Contemporain de Bach, Graupner, qui officia à Darmstadt où la vie musicale était intense, nous laisse une œuvre abondante. Plus de deux mille partitions nous sont parvenues, miraculeusement sauvegardées à la faveur d’un litige sur sa propriété, opposant la famille régnante aux héritiers du compositeur. A l’égal de Telemann, il a composé 1418 cantates d’église. Qui dit mieux ?
Le présent enregistrement a en choisi trois, agrémentées d’une suite instrumentale. Sans que l’on puisse le confondre avec Telemann ou Bach, qu’il aurait remplacé à Leipzig si son employeur ne s’y était opposé, Graupner écrit en conformité avec l’air du temps, dans un style qui annonce parfois les classiques avec certaines tournures galantes, particulièrement dans l’écriture instrumentale.

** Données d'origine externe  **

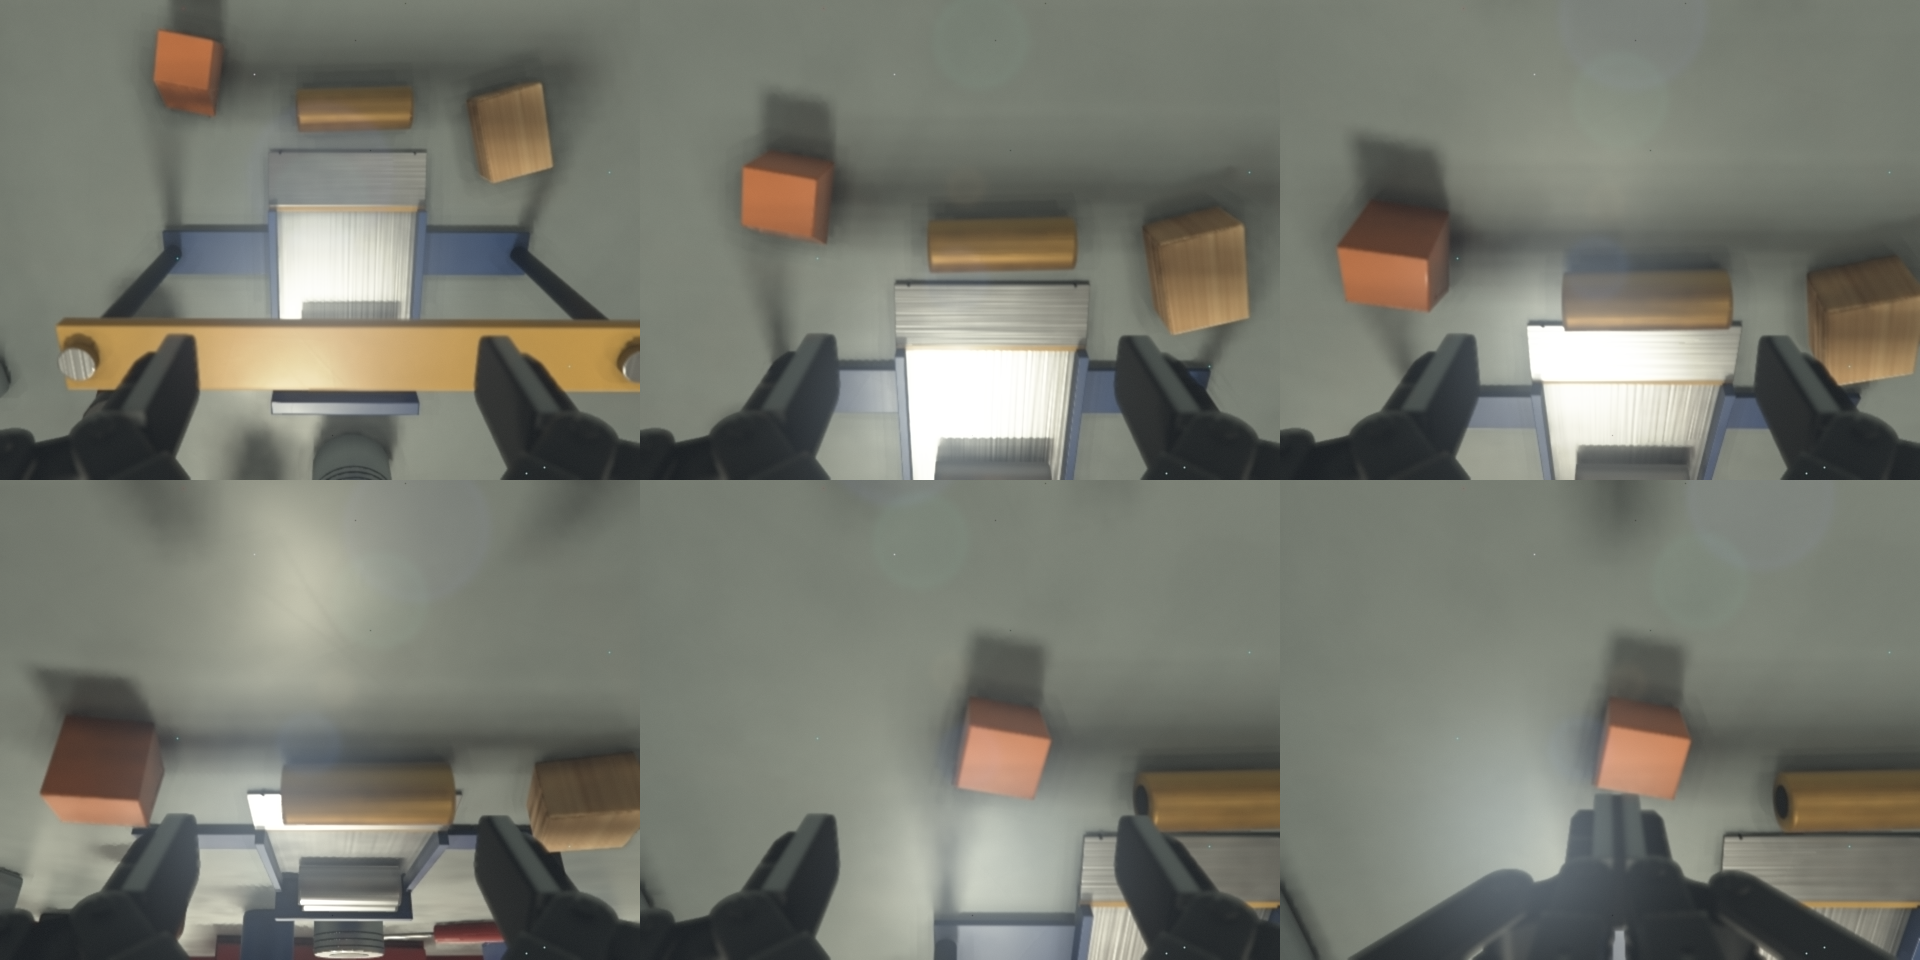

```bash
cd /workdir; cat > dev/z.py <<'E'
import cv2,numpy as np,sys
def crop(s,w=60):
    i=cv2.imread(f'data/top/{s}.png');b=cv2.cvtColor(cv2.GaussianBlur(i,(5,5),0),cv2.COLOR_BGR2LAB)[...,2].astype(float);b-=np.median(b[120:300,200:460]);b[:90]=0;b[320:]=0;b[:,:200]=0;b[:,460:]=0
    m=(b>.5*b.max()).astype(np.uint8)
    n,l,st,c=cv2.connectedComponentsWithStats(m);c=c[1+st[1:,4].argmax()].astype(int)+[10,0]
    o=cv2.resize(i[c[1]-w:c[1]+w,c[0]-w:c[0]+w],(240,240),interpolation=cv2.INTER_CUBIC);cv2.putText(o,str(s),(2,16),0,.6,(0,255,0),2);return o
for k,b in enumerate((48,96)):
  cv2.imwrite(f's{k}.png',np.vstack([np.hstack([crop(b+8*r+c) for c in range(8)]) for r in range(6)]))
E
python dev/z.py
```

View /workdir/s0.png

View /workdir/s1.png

Destinées le plus souvent à une basse renommée, transfuge de l’opéra de Hambourg, ces cantates font la part belle à la vocalité. Et le chant de Klaus Mertens est admirable dans son approche stylistique comme dans ses qualités propres. Il appartient à la lignée de ces grands (et humbles) barytons-basses du baroque germanique qu’illustrèrent les Adam, Stämpfli et autres. Ce n’est pas un hasard si Ton Koopman l’a choisi pour les cantates de Bach. L’émission est colorée, avec de beaux aigus jamais forcés et une chaleur du medium et du grave. La conduite de la ligne ne mérite que des éloges. L’articulation est exemplaire, et les récitatifs sont un modèle du genre : vivants, clairs, animés et lyriques. Chaque cantate comporte deux, voire trois arias, qui sont un plaisir renouvelé, car aucune n’est convenue. L’aria à ritournelle est rare : la variété d’invention interdit de soupçonner Graupner de s’être copié quelque peu ou d’avoir, avec un savoir-faire exceptionnel, reproduit des schémas conventionnels.
Son intérêt pour les bois est manifeste. Oboe da caccia et hautbois dialoguent avec le soliste, et la suite permet d’apprécier le chalumeau – au timbre de clarinette douce – proprement concertant. Le basson est associé à la basse continue qu’il colore avec bonheur, même s’il est permis de préférer le timbre du basson (français) à celui du fagott.
Accademia Daniel est une formation israélienne aguerrie au répertoire baroque. Elle a déjà signé un CD consacré aux cantates de la Passion de Telemann avec Klaus Mertens. Les musiciens ne méritent que des éloges, cependant, on regrette parfois n’avoir pas davantage de densité, car quatre cordes, même virtuoses, sont « condamnées » à une exécution chambriste, qui paraîtra parfois frêle. Pourquoi aussi n’avoir pas associé un chœur à l’unisson (Gemeinde) pour le chant des chorals ? La véracité et le relief y auraient gagné.